Estimated reading time — 2 minutes
I sat on my balcony, preparing to smoke the last cigarette of the night. It was late and my bones themselves were tired. As I snuffed out the cigarette and stood with a stretch, a noise caught my attention. It was so faint that I immediately brushed it off as the wind and continued on to bed, the noise already out of my mind.
The next morning, I returned to the balcony for more cigarettes and coffee. I watched the world wake up with me, the cars churning through the intersection like ants, the birds making their endless racket, the shadows growing steadily shorter. As I watched and listened, I heard the noise again. For a moment, I thought it was the wind, since I could see the palm fronds moving across the road. Squinting and looking down at nothing in particular, I tilted my head to try to hear it better. It wasn’t just the wind. There was a voice.
I tried to brush it off again, and continued about my day, returning to the balcony once in a while for another cigarette. I found myself squinting and tilting my head each time, the world around me forgotten in favour of this whispering wind. I couldn’t understand what it was saying. It was a like voice on the television in a room down the hall, stifled by three or four walls between us. No matter how much the noise around me died down, it was still so quiet.

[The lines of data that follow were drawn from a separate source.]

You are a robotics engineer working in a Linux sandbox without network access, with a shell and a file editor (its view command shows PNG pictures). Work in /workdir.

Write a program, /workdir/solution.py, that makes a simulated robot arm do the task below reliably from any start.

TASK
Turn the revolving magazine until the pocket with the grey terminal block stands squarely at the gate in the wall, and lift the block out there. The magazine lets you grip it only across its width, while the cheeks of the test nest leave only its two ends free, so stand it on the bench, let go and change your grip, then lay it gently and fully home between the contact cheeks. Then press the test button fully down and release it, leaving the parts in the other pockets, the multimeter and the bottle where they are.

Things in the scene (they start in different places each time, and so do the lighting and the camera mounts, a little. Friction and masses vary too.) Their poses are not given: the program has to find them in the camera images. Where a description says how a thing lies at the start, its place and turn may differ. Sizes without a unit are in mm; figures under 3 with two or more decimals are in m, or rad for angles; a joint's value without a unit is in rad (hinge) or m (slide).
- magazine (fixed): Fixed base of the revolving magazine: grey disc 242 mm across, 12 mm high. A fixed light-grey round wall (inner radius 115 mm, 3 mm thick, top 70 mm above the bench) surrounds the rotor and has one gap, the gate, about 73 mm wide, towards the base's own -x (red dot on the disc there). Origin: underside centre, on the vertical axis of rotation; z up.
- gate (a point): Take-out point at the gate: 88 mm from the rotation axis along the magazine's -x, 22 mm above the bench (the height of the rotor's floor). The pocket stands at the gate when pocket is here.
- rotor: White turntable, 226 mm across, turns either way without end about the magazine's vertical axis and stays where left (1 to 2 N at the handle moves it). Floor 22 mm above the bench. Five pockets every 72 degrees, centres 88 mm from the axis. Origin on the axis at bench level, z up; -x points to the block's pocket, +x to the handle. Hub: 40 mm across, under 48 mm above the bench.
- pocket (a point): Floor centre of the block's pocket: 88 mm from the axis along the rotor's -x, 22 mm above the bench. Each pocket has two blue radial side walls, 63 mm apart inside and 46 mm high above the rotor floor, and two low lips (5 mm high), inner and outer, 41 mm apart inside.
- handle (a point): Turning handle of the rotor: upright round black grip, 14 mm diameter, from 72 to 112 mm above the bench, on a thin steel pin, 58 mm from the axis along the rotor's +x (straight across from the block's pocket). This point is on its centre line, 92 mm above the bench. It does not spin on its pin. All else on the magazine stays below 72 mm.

I had another cup of coffee along with my lunch, another cigarette to smoke and that damned wind to keep my company as I sat on this damned balcony. I felt strange. I felt almost as though I weren’t myself, as if I were an actor in a screenplay of my life. I instinctively knew my lines and every move I had to make. I began to fear that voice in the wind.
Dinner. I still sat on the balcony as I ate. I didn’t want to eat, I just knew I should. I wasn’t even sure what I was eating, but I still ate it out of necessity. I lit my cigarette and listened intently. I would hear what this voice said. I must hear this voice. For an hour, I sat still, allowing my cigarette to burn down to my knuckles. I didn’t move as I felt it sear my flesh. I would hear this voice. I would hear this voice and it would tell me its secret.
I nodded off. I wasn’t aware how long I had slept, but the sky was dark and the streetlights lit. As I awoke, I had an idea. I would pretend to continue sleeping. I would lull it into the open. The crick in my neck bothered me only slightly as I waited for the wind to tell me what I so desperately wanted to know.
From the corner of my eye, I saw the moon rising high in the sky when I finally heard the voice again. It was clearer. No longer three or four rooms away, it was just on the other side of the wall.
I could hear it! I could hear the words!
My internal celebration was cut short, however when I finally heard the secret the wind had been keeping from me.
“The anti-psychotics appear to be working, doctor.”